Para que 18 tiros se só um tiro mata?
Ao ouvir a mãe do jovem morto, fui tocada pela declaração de que "ele fazia Ensino Médio", como quem mostra a medalha de um filho assassinado
PUBLICAÇÃO
sábado, 22 de fevereiro de 2025
Ao ouvir a mãe do jovem morto, fui tocada pela declaração de que "ele fazia Ensino Médio", como quem mostra a medalha de um filho assassinado
Celia Musilli

A crônica "Mineirinho", escrita por Clarice Lispector em 1962, é uma resposta à morte de um homem chamado José Miranda Rosa, assassinado pela polícia do Rio de Janeiro porque era considerado um bandido. O texto exprime as polaridades entre o Eu e o Outro, pergunta até onde podemos compreender a dor do outro, as razões do outro, colocando-se no seu lugar quando podemos nos colocar, confortavelmente, apenas no nosso.
"..há alguma coisa que, se me faz ouvir o primeiro e o segundo tiro com um alívio de segurança, no terceiro me deixa alerta, no quarto desassossegada, o quinto e o sexto me cobrem de vergonha, o sétimo e o oitavo eu ouço com o coração batendo de horror, no nono e no décimo minha boca está trêmula, no décimo primeiro digo em espanto o nome de Deus, no décimo segundo chamo meu irmão. O décimo terceiro tiro me assassina — porque eu sou o outro. Porque eu quero ser o outro."
Lembrei-me da crônica ao ouvir a mãe de Kelvin dos Santos, 16 anos, morto pela PM em Londrina, no último sábado (15). Ele não foi o único morto, outro jovem chamado Wender Costa, de 20 anos, também se foi a tiros.
Segundo o MP, foram disparados 18 tiros contra os rapazes.
Ao ver a mãe do adolescente num protesto que se seguiu ao acontecimento, tirando a força do coração dilacerado para afirmar que - ao contrário de Mineirinho - seu filho não era um bandido, fui tocada pela declaração de que "ele trabalhava num lava-rápido e fazia Ensino Médio", como quem mostra a medalha de honra de um filho assassinado.
E fiz a pergunta: "E se fosse meu filho?" Ou : "E se fosse seu filho?" - caro cidadão comum que economiza empatia.
Dona Cilene Vieira, de chinelo de dedo no protesto que se seguiu às mortes, com a voz rouca tentando a justiça quando já era tarde, pergunta: "por que tantos tiros eles levaram? Tiro de fuzil, pra que tantos tiros se só um tiro na cabeça mata?"
Sua pergunta vai ao encontro da crônica de Clarice: "...se me faz ouvir o primeiro e o segundo tiro com um alívio de segurança, no terceiro me deixa alerta (...) no nono e no décimo minha boca está trêmula, no décimo primeiro digo em espanto o nome de Deus."

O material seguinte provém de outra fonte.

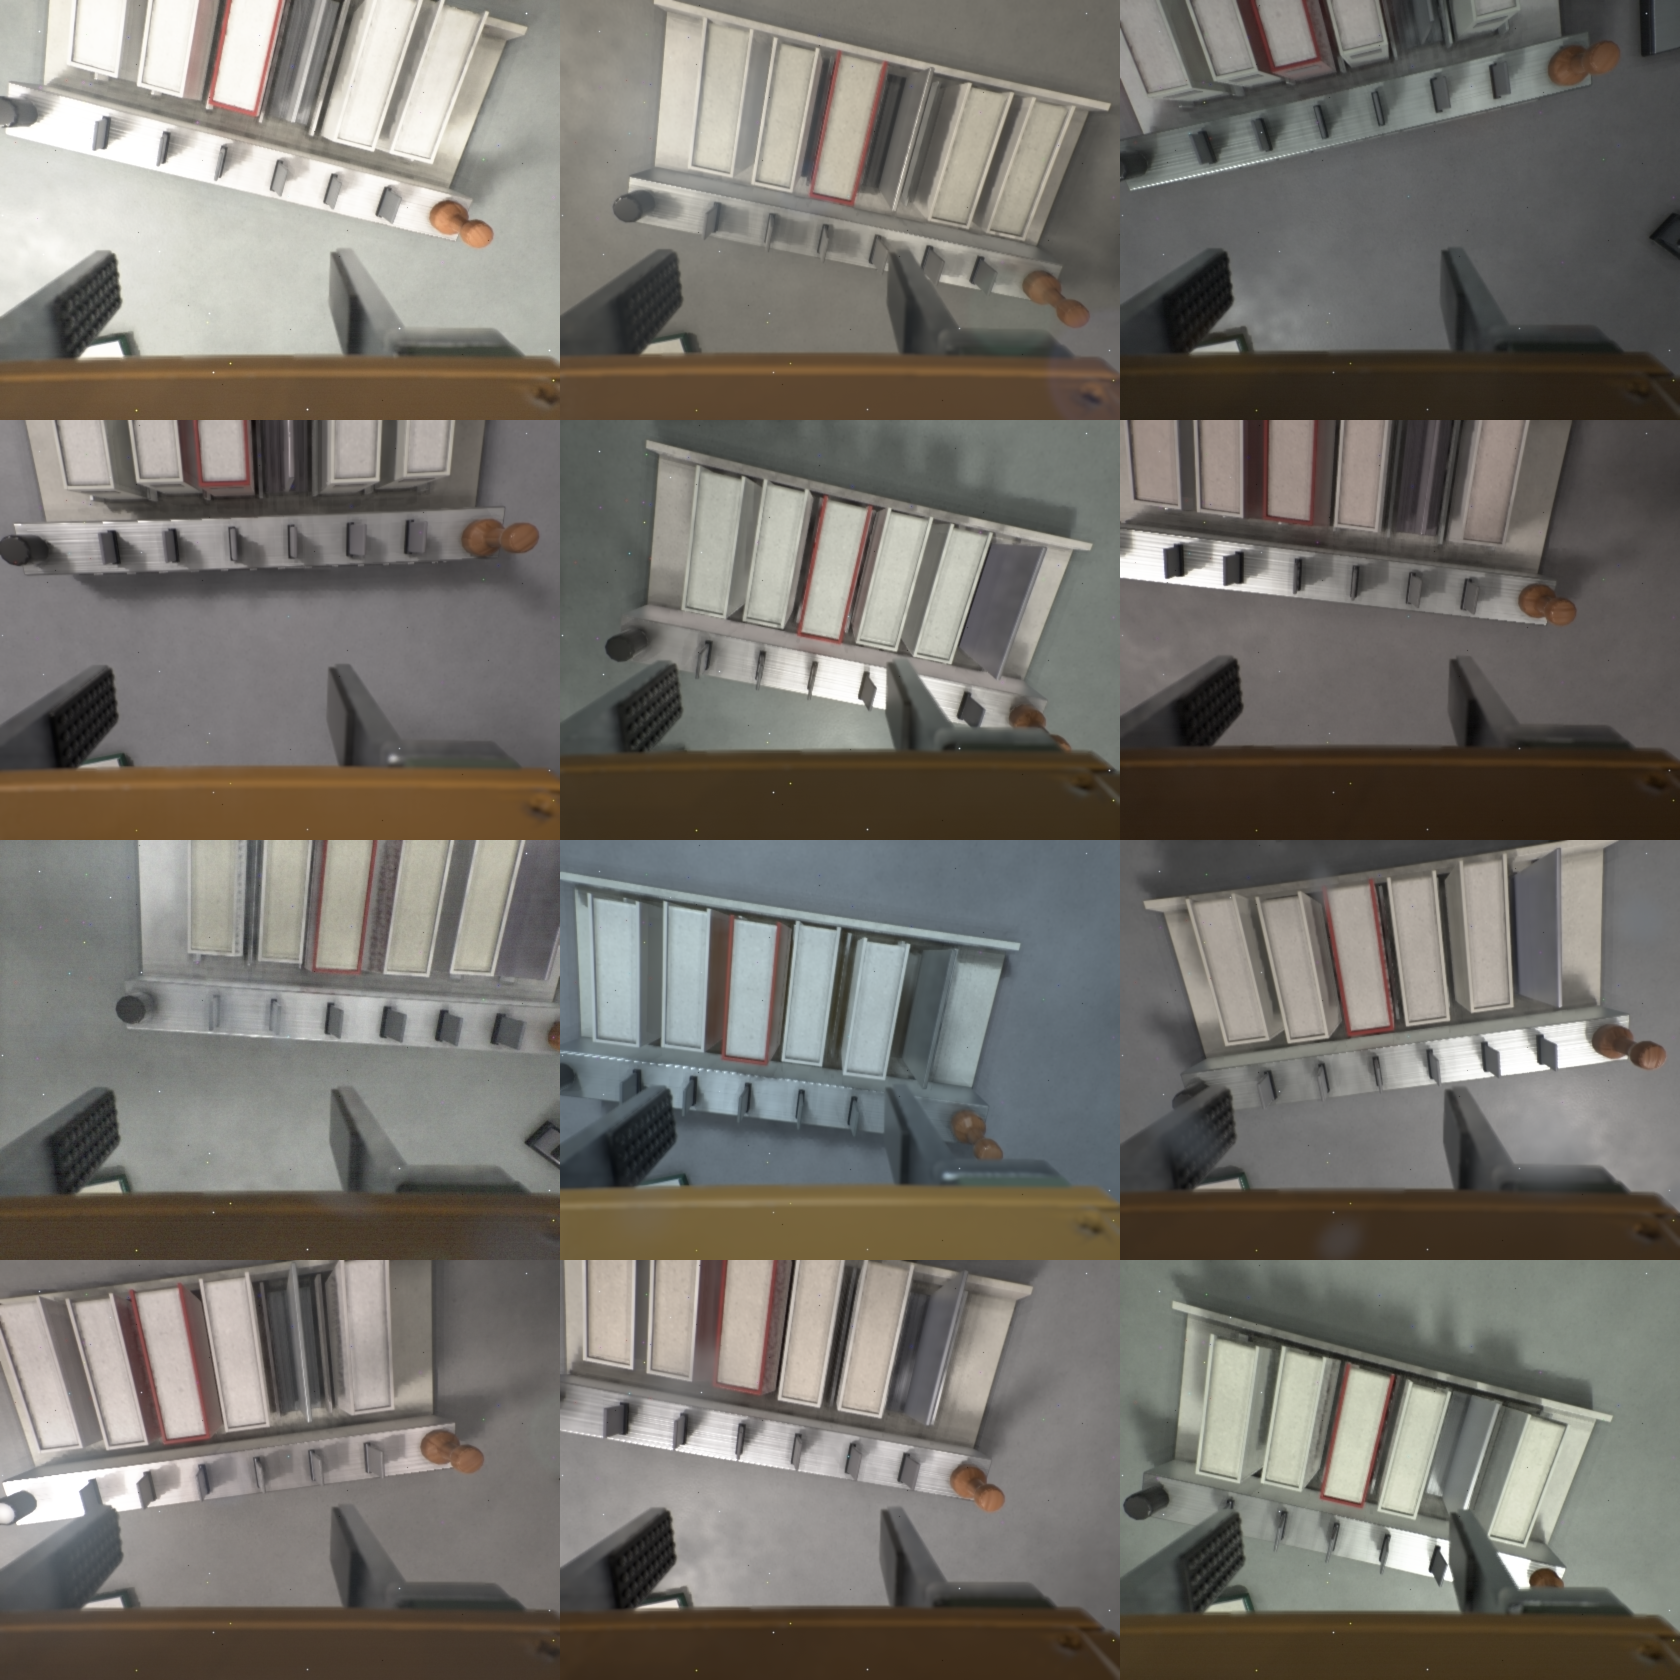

A justiça deve ser feita. Mas, como diz um amigo, o professor universitário e escritor Renato Forin Jr, não será com uma escalada de violência que soa como "bombas semióticas, com celebrações festivas de marchas militares, o desfile de tanques, as autoridades olhando para questões complexas com as fórmulas mágicas da força" que a violência será reduzida tanto na mão de quem aperta o gatilho quanto na testa de quem recebe o tiro.
Façamos uma ressalva: a população precisa de Segurança, mas não à base de insegurança.
Vamos aos números, mais frios que os gritos: "Entre 2021 e 2023, o Brasil registrou morte violenta intencional de pelo menos 15.101 crianças e adolescentes. Jovens negros do sexo masculino perfazem a maior quantidade das vítimas. A faixa entre os 15 e 19 anos é a mais vitimada", segundo a Agência do Senado.
Que os números cedam lugar a um sentimento comum de justiça e que a sociedade questione: "Pra que tanto tiro? Para que 18 tiros se um só tiro mata?"
Há quem invoque a "bandidagem", em muitos casos inexistente, mas há sempre a "invocação" enquanto alguém muito próximo não entrar para as estatísticas do luto. E isso não é simplesmente triste, é extremamente trágico.